The UK farming industry is unique, and classed as non-intensive in global terms. The average UK sheep farm size is small, with around 300 - 350 sheep per farm, compared to farm sizes around the world, with 4000 - 5000 sheep per farm and sometimes up to 10,000 sheep per farm.
 
Our sheep live outside, often on open hills or moorland.  Each flock is hefted to the land, meaning that they have a lifelong knowledge of their grazing patch that has been passed from ewe to lamb.
The sheep are gathered and handled only 2-3 times in the year, to support the lambing time and shearing.
 
Sheep have evolved to be dependent on humans to remove their wool so shearing practice is an essential part of animal welfare.

What is the purpose of British Wool today? How has it evolved since its foundation?
 
Today British Wool is owned by approximately 40,000 sheep farmers. Our responsibility is to collect, grade, market and sell British wool on behalf of our producers to the international wool textile industry. Today sheep farmers receive the actual market value for their wool. Until 1992 they received a guaranteed price, set by the government.
 
The shepherds crook logo trademark was established in 1972, and is still used today to signify products which use genuine and verified levels of British wool. This gives consumers confidence that they are purchasing a product of provenance and quality, designed to last for years to come.
 
Wool auction sales are held on a fortnightly basis at British Wool’s Bradford Head Office and the auction – once open-cry – is now fully computerized, offering a fully transparent picture on the sale as it progresses. An average sale will currently offer about 1.5 million kilos of British Wool, and all wool is sold in greasy (prewashed stage) in unified graded lots.
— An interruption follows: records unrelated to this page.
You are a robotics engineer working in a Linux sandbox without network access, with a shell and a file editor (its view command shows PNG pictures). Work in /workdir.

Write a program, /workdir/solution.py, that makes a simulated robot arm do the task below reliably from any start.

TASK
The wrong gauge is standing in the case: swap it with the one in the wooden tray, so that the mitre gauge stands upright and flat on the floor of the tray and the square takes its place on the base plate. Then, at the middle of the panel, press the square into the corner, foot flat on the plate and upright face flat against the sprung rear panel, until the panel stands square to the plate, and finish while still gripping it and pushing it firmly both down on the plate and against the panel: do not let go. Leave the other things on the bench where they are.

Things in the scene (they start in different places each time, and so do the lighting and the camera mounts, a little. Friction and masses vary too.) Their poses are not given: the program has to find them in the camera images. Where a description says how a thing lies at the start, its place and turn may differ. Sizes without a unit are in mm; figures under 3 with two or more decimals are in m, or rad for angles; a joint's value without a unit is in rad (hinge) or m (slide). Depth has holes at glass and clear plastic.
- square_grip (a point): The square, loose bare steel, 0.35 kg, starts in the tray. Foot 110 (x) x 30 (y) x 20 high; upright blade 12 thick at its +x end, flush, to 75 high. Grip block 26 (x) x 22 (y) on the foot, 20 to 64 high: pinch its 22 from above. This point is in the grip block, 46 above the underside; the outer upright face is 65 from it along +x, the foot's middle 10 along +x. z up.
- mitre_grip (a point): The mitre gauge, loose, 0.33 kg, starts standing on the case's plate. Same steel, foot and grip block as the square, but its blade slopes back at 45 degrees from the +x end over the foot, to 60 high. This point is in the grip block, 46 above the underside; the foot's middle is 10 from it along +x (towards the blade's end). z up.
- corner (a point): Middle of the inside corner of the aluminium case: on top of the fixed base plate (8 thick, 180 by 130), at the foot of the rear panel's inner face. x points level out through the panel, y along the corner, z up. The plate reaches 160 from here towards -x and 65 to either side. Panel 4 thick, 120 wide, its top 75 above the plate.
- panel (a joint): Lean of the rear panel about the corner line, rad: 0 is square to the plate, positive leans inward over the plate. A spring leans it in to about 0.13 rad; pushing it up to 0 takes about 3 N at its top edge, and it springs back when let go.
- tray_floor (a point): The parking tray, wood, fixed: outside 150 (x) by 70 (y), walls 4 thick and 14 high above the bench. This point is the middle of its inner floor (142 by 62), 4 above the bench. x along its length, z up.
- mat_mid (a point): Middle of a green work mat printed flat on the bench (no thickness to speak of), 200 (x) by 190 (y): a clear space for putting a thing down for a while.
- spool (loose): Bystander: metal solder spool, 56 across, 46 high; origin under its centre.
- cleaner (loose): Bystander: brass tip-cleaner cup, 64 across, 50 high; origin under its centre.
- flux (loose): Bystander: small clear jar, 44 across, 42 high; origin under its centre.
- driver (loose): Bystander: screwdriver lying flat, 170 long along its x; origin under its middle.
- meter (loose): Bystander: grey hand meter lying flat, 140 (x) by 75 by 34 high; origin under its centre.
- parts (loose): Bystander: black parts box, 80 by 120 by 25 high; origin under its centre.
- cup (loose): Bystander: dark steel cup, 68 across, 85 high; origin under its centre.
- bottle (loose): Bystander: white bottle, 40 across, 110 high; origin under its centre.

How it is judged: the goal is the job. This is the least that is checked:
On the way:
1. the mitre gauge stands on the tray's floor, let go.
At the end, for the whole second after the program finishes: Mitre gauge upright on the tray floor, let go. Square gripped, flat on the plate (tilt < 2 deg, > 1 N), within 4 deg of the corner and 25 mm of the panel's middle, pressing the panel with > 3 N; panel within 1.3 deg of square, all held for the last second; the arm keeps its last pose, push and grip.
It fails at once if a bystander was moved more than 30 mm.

Yoredale is woven using certified British wool, how do you go about sourcing, grading and supplying the material to companies such as Camira?

British Wool plays an essential role at the very start of the wool product journey. We collect the wool from our registered farmers, hand grade each fleece in our 11 grading depots across the UK and then sell it (in its natural greasy state) at our auctions in Bradford.
 
The grading process is highly skilled and specialized and it takes a minimum of 3 years to learn to become a wool grader. Every single fleece is individually hand graded for its characteristics such as length, strength, color and uniformity of staple. The grading process allows us to sort our whole wool clip into unified qualities that we can auction on to the wool industry looking to use British Wool in specific products.
What do you think the future holds for British wool? 
 
Over the past few years we have seen a definite increase in interest from consumers about the provenance of wool products, including its environmental and sustainable features.  This gives us a great opportunity to tell the story of the pure heritage and natural benefits of British wool, also emphasizing the host of other benefits British wool provides in different products.